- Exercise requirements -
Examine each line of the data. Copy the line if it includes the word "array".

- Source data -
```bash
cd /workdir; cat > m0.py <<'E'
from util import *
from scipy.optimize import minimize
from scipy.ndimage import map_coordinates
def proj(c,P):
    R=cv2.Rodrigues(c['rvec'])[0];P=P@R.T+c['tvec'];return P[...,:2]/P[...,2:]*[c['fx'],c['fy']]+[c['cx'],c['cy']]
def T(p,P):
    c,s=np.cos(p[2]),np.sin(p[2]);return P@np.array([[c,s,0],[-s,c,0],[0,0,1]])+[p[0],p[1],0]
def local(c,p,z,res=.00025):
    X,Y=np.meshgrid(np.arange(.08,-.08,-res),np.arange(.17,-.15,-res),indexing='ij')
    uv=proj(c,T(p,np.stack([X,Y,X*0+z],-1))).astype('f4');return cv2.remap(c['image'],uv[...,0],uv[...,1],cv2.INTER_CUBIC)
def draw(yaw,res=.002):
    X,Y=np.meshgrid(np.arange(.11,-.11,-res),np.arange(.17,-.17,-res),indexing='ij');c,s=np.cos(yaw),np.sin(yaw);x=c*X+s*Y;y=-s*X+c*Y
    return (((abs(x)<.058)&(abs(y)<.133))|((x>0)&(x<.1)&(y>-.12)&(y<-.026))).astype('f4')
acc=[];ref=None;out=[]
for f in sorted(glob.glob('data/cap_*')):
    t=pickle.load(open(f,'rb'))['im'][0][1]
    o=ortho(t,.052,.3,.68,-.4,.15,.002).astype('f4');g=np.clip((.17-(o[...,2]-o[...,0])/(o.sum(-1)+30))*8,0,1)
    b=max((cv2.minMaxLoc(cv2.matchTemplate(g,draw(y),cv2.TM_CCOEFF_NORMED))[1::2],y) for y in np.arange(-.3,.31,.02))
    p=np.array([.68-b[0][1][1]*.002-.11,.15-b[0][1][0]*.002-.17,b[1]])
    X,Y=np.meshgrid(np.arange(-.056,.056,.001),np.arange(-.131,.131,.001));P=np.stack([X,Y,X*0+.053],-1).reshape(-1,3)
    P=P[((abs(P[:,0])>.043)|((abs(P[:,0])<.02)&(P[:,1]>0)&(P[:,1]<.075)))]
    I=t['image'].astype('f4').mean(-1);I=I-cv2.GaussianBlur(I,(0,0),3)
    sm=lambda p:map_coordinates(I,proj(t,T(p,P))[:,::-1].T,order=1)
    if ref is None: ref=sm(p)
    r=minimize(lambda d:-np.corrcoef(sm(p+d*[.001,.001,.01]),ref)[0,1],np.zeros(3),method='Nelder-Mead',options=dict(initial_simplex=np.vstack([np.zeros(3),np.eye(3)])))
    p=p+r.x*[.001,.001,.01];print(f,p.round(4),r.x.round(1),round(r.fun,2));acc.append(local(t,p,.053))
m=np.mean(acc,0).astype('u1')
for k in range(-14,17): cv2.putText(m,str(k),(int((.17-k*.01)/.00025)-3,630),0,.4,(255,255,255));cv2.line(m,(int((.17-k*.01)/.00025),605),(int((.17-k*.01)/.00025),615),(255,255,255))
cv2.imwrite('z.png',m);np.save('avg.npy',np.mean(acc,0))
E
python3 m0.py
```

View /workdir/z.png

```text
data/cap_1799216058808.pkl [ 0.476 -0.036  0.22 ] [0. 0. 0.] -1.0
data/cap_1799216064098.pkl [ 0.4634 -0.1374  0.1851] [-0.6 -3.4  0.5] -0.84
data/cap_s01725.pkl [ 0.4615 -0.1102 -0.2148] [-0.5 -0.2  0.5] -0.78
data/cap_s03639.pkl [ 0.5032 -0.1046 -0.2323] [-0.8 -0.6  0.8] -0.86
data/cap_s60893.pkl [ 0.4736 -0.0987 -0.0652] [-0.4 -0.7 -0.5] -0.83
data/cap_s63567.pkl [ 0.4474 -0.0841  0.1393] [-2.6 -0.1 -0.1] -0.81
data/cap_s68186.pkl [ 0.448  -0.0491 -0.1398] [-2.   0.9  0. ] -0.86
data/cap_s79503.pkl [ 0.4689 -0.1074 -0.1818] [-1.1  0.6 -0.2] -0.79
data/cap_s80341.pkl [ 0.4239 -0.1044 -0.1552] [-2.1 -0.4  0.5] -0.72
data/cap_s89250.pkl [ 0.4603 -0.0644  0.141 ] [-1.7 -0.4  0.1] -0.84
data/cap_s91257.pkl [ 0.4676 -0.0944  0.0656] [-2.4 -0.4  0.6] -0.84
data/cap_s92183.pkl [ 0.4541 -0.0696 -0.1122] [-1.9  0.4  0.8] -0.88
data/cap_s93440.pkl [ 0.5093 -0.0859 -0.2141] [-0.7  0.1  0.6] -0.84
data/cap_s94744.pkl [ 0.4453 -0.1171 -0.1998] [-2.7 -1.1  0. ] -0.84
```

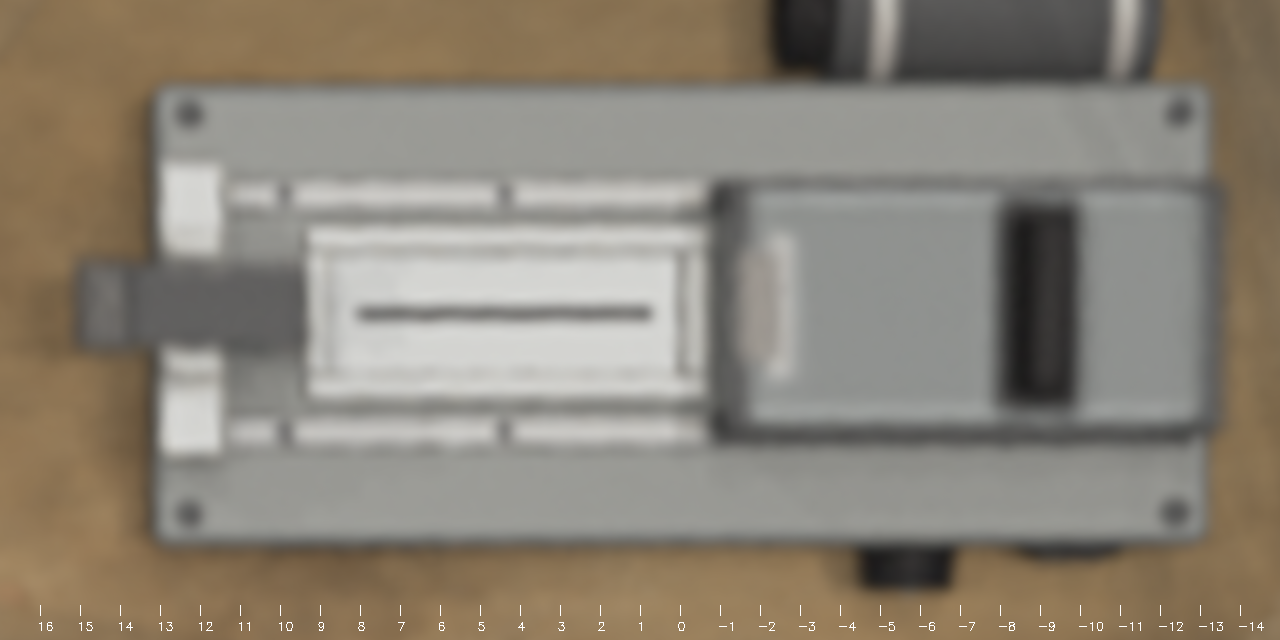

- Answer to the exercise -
    c,s=np.cos(p[2]),np.sin(p[2]);return P@np.array([[c,s,0],[-s,c,0],[0,0,1]])+[p[0],p[1],0]
    p=np.array([.68-b[0][1][1]*.002-.11,.15-b[0][1][0]*.002-.17,b[1]])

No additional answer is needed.